Bombay High Court Increases Accident Compensation For Deceased Doctor Family

The Bombay High Court in Mumbai on Friday, July 10, ruled that income tax deductions for housing loans cannot be used to reduce the calculated income of a deceased person when determining motor accident compensation.
Justice Jitendra Jain passed the ruling while enhancing the compensation awarded to the family of Dr. Bhupendra Kothadiya, a deceased medical practitioner, by Rs 17.58 lakh.
The family, consisting of Dr. Kothadiya’s wife and two children, had challenged a 2012 order passed by the Motor Accident Claims Tribunal (MACT) in Nashik. The tribunal had originally awarded them a compensation of Rs 16.80 lakh with interest following the doctor's death in a road accident.
The key issue in the appeal was whether the tribunal was correct in calculating the deceased doctor's income using his income tax returns after adjusting losses under the "house property" head. These losses occurred due to interest paid on a housing loan, which is allowed as a deduction under the Income Tax Act.
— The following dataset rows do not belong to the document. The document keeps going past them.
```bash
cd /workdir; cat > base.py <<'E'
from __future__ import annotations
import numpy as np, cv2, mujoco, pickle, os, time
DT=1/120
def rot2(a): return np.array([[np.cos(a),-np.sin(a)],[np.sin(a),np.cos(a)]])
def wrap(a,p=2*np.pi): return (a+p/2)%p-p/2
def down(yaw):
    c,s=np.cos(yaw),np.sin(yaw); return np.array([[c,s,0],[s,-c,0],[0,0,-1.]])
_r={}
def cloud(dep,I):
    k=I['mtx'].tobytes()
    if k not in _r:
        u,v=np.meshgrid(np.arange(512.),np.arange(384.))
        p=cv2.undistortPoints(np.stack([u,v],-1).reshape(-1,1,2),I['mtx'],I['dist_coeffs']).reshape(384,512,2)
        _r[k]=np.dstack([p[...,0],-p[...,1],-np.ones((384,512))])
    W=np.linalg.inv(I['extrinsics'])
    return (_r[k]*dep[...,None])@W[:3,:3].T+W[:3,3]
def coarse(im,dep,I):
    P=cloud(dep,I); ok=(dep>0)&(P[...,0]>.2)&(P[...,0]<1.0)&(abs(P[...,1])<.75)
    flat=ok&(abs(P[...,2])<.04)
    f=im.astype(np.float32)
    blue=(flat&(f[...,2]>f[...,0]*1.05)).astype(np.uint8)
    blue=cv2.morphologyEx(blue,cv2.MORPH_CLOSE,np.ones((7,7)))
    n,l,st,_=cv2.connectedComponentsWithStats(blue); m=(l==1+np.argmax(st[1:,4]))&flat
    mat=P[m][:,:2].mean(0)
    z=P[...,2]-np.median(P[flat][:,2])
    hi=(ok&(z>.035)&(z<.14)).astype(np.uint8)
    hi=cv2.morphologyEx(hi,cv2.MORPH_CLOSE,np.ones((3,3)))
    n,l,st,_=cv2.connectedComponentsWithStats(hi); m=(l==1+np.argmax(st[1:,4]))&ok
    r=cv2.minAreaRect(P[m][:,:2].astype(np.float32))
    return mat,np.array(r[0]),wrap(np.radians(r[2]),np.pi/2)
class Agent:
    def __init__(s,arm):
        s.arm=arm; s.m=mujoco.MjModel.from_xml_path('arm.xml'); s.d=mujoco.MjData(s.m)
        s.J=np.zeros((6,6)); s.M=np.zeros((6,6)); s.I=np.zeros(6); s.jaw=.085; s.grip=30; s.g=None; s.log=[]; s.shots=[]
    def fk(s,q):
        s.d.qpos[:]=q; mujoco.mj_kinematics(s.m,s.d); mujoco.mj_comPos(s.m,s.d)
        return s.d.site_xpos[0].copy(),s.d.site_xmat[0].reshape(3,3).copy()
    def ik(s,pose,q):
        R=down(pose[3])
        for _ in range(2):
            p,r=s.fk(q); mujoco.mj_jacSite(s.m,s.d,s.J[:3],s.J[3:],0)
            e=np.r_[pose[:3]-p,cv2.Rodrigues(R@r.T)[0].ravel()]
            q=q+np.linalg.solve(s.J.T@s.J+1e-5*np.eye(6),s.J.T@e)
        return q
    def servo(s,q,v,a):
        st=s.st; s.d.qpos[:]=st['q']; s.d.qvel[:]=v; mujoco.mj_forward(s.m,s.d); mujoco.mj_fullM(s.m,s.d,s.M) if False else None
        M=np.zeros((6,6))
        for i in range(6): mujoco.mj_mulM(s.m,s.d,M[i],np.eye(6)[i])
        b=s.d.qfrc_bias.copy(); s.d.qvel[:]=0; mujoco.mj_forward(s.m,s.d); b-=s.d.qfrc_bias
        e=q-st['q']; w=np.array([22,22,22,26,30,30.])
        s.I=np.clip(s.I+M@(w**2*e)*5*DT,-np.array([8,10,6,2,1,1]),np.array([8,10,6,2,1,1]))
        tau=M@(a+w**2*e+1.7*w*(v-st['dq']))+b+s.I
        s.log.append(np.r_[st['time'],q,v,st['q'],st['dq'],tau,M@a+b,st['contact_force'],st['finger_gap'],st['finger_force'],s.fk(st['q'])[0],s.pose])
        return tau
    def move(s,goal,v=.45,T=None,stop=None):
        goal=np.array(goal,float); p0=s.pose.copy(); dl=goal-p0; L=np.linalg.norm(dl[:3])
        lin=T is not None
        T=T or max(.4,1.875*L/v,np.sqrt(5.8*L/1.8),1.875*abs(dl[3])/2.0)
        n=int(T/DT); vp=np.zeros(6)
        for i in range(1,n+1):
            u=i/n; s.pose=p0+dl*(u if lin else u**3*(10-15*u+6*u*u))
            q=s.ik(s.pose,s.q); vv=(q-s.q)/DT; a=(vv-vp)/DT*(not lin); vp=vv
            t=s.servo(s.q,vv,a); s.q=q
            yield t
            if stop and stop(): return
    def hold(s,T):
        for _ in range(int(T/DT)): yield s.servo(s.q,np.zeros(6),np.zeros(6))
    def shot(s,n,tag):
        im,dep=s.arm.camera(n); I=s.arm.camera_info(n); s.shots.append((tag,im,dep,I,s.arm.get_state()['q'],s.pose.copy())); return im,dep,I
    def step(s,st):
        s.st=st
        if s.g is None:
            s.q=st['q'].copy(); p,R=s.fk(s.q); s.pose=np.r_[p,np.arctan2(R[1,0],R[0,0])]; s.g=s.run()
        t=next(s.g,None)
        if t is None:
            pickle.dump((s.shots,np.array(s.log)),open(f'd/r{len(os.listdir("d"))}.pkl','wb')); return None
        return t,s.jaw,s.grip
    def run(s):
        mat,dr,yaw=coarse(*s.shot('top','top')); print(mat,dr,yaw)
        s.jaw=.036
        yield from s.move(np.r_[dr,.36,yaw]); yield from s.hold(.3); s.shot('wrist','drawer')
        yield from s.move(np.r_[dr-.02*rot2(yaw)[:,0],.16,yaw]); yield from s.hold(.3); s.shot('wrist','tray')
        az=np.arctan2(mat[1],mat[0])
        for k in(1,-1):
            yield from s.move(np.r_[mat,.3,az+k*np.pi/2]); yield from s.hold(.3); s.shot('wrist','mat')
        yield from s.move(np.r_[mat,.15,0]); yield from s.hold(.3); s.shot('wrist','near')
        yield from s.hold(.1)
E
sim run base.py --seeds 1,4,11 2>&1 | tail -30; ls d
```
The claimants argued that while actual income tax paid can be deducted to determine compensation, housing loan interest should not reduce the calculated income. Conversely, the insurance company argued that only the disposable income remaining after paying the housing loan interest should be considered for the calculation.
Justice Jain rejected the insurance company's argument, stating that the Income Tax Act and the Motor Vehicles Act serve entirely different purposes. He noted that the Motor Vehicles Act is a social welfare legislation designed to compensate dependants for the financial loss of an earning family member, whereas the Income Tax Act merely determines tax liability.
The court observed that reducing housing loan interest from the deceased's income would leave dependants with inadequate compensation, especially since the loan liability continues even after death. The High Court ordered the insurance company to deposit the enhanced amount of Rs 17.58 lakh, along with interest running from the date the claim petition was filed, within eight weeks.